۱۴۰۱ اردیبهشت ۷, چهارشنبه

Russia’s Lavrov Says NATO Is Using Ukraine as a Proxy, Warns Against World War III


 Russia’s Lavrov Says NATO Is Using Ukraine as a Proxy, Warns Against World War III

Ukraine said the Russian foreign minister’s comments suggest that Moscow senses defeat 

A girl held a photo of her father, who served with Ukraine’s territorial defense forces, at his funeral in Bucha, Ukraine, on Tuesday. ZOHRA BENSEMRA/REUTERS

By 

James Marson

Updated April 26, 2022 1:34 pm ET

Russia’s top diplomat said the West was engaged in a proxy war with his country that could escalate into a world war with nuclear weapons, as Western nations elevated their commitment to helping Ukraine defend itself.

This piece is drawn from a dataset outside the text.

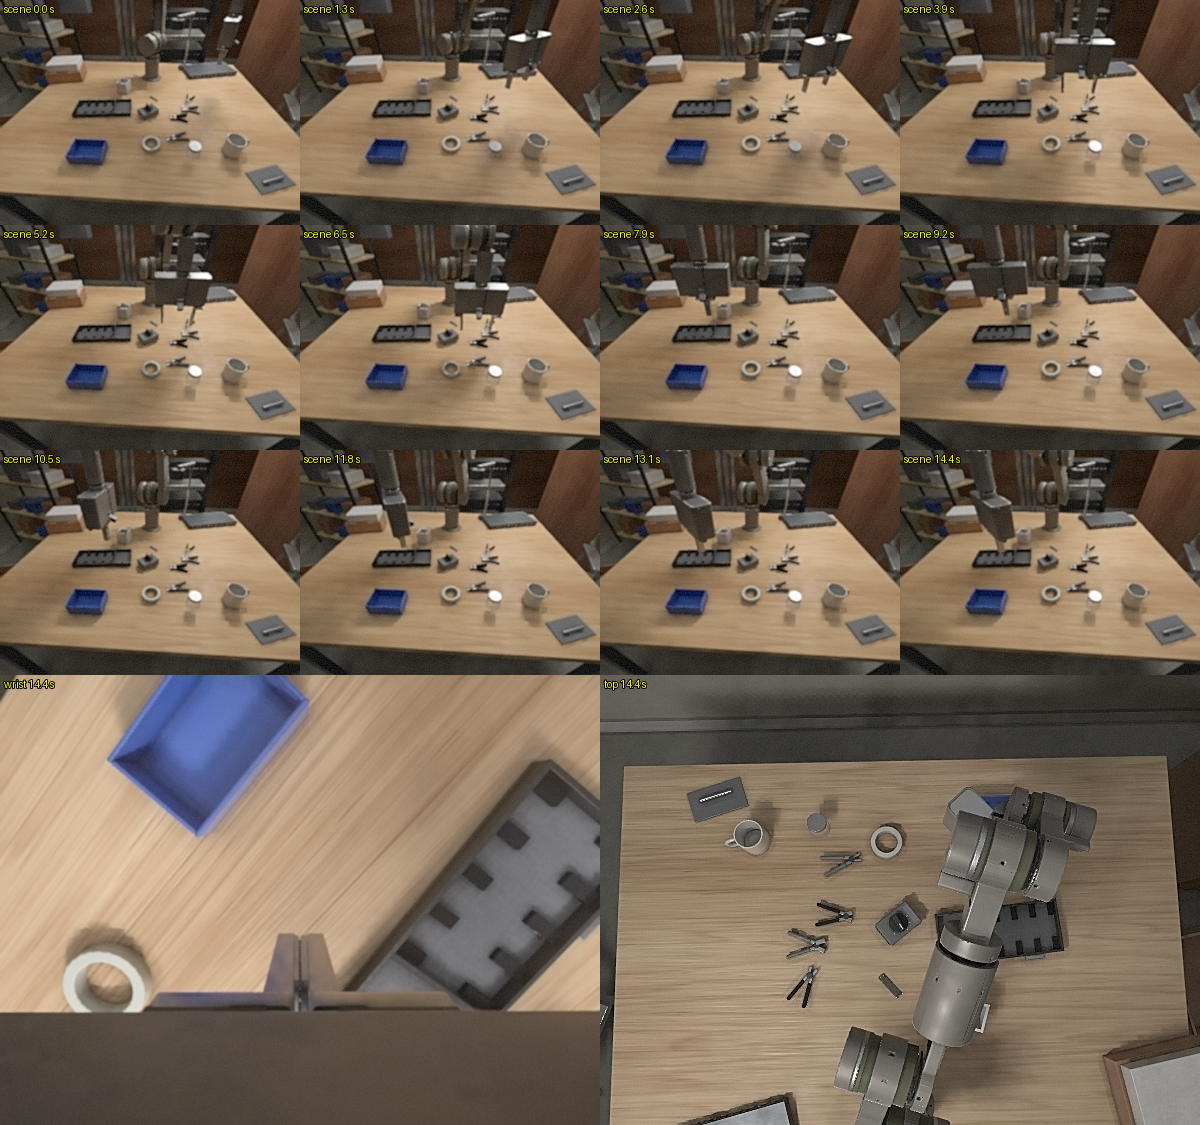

“The risk is serious, real. It should not be underestimated,” Russian Foreign Minister Sergei Lavrov said in a Russian state-television interview broadcast Monday night. “Under no circumstances should a third world war be allowed to happen,” he said, adding that “there can be no winners in a nuclear war.”

Mr. Lavrov said the West was increasing the risk of a bigger conflict by providing arms to Ukraine: “NATO is, in essence, going to war with Russia through a proxy and arming that proxy.”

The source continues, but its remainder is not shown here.